This library makes use of ElementInternals features. As of the time of writing ElementInternals features are fully supported in Chrome, partially supported in Firefox and being strongly considered by Webkit.

In order to make these features work in all browsers you will need to include the element-internals-polyfill. Refer to the element-internals-polyfill documentation for installation and usage instructions.

Validation

The FormControlMixin includes an API for constraint validations and a set of common validators for validity states like required, minlength, maxlength and pattern.
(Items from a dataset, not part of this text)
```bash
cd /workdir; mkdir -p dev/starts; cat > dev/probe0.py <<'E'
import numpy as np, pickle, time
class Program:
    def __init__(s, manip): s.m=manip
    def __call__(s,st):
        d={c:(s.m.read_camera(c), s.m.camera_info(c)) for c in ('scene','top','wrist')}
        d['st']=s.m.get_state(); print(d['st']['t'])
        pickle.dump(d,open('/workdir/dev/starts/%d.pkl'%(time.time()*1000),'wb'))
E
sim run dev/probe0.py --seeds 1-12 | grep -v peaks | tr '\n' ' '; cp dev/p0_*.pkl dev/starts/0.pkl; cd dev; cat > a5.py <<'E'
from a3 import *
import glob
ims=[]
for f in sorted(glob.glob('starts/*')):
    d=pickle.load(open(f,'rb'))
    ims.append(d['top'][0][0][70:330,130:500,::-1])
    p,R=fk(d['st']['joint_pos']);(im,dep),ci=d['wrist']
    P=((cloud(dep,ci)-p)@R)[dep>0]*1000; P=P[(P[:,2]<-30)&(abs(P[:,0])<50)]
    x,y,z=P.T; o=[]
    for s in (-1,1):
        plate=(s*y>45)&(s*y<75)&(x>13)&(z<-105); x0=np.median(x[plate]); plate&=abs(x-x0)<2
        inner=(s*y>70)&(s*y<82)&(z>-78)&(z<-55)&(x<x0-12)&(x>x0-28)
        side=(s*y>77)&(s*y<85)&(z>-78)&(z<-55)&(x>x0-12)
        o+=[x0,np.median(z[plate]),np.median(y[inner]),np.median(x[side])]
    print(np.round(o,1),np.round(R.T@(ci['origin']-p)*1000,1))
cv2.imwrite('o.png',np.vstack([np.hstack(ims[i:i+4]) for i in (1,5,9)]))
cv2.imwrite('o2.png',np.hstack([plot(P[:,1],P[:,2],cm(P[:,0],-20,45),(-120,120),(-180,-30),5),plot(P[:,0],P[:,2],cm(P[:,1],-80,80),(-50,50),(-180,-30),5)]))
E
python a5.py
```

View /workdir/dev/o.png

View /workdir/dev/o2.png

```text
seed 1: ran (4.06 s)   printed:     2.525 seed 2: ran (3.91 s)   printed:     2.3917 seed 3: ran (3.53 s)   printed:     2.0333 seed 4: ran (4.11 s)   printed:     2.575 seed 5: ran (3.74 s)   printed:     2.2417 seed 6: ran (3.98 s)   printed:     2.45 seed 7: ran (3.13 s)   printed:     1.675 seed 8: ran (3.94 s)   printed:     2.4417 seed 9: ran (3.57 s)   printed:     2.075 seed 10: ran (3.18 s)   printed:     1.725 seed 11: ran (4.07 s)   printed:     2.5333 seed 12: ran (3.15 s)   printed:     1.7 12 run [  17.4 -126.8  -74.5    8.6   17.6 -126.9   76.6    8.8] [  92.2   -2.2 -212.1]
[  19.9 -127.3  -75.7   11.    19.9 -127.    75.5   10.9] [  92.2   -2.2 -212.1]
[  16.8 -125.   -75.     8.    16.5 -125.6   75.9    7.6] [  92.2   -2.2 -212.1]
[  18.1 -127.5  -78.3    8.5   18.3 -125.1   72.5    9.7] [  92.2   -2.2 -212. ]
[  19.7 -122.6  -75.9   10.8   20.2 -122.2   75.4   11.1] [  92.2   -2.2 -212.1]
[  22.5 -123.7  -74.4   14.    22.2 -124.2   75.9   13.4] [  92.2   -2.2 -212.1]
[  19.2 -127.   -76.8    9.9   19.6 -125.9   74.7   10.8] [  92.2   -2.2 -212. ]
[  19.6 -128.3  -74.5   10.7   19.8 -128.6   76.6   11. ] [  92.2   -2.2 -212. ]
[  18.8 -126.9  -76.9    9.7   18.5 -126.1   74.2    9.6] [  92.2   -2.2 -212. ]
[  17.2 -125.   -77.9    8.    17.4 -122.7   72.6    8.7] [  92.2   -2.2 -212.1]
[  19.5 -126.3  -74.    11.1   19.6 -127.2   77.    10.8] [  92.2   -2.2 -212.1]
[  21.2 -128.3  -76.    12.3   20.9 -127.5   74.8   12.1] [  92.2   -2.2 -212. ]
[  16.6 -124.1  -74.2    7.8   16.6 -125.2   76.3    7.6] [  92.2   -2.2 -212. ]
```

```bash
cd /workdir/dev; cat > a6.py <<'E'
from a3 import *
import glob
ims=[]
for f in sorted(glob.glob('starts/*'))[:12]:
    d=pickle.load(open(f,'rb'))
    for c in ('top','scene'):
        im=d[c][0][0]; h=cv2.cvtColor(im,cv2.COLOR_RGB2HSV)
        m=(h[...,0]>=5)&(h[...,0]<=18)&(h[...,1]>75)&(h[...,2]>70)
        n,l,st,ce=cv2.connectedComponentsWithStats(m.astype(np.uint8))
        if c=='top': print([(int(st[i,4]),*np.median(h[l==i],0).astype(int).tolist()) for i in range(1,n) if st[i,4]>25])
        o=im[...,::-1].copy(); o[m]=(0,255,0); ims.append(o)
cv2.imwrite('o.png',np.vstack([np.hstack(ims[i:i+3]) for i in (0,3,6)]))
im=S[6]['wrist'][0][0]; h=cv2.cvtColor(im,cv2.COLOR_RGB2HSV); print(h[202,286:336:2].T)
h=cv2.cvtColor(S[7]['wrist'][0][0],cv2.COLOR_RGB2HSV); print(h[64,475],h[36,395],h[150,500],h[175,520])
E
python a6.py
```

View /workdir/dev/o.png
import { LitElement, html } from 'lit';
import { customElement, query, property } from 'lit/decorators.js'
import { live } from 'lit/directives/live.js';

import { FormControlMixin, requiredValidator } from '@open-wc/form-control';

@customElement('demo-form-control')
class DemoFormControl extends FormControlMixin(LitElement) {
  static formControlValidators = [requiredValidator];

  @property({ type: Boolean, reflect: true })
  required = false;

  @property({ type: String })
  value = '';

  render() {
    return html`
      <label for="input"><slot></slot></label>
      <input
        id="input"
        .value="${live(this.value)}"
        @input="${this.#onInput}"
      >
    `;
  }

  updated(changedProperties: Map<string, unknown>): void {
    if (changedProperties.has('value')) {
      this.setValue(this.value);
    }
  }

  #onInput({ target }: { target: HTMLInputElement }): void {
    this.value = target.value;
  }
}

Including the requiredValidator adds a validation function attached to the valueMissing validity state to the component instance.

Note, this does require the element's prototype to actually have a required property defined.

Validators

This package contains a few standardized validators, though more could be added for various unconsidered use cases. So far, there are validators for:

  • required (valueMissing) : fails when the element's value is falsy while the element's required property equals true
  • minlength (rangeUnderflow) : fails if the length of the element's value is less than the defined minLength
  • maxlength (rangeOverflow) : fails if the length of the element's value is greater than the defined maxLength
  • programmatic (customError) : Allows setting a completely custom error state and message as a string.

If you have an idea for another standardized validator, please Submit an issue (preferred so that we can discuss) or Send a PR with your ideas.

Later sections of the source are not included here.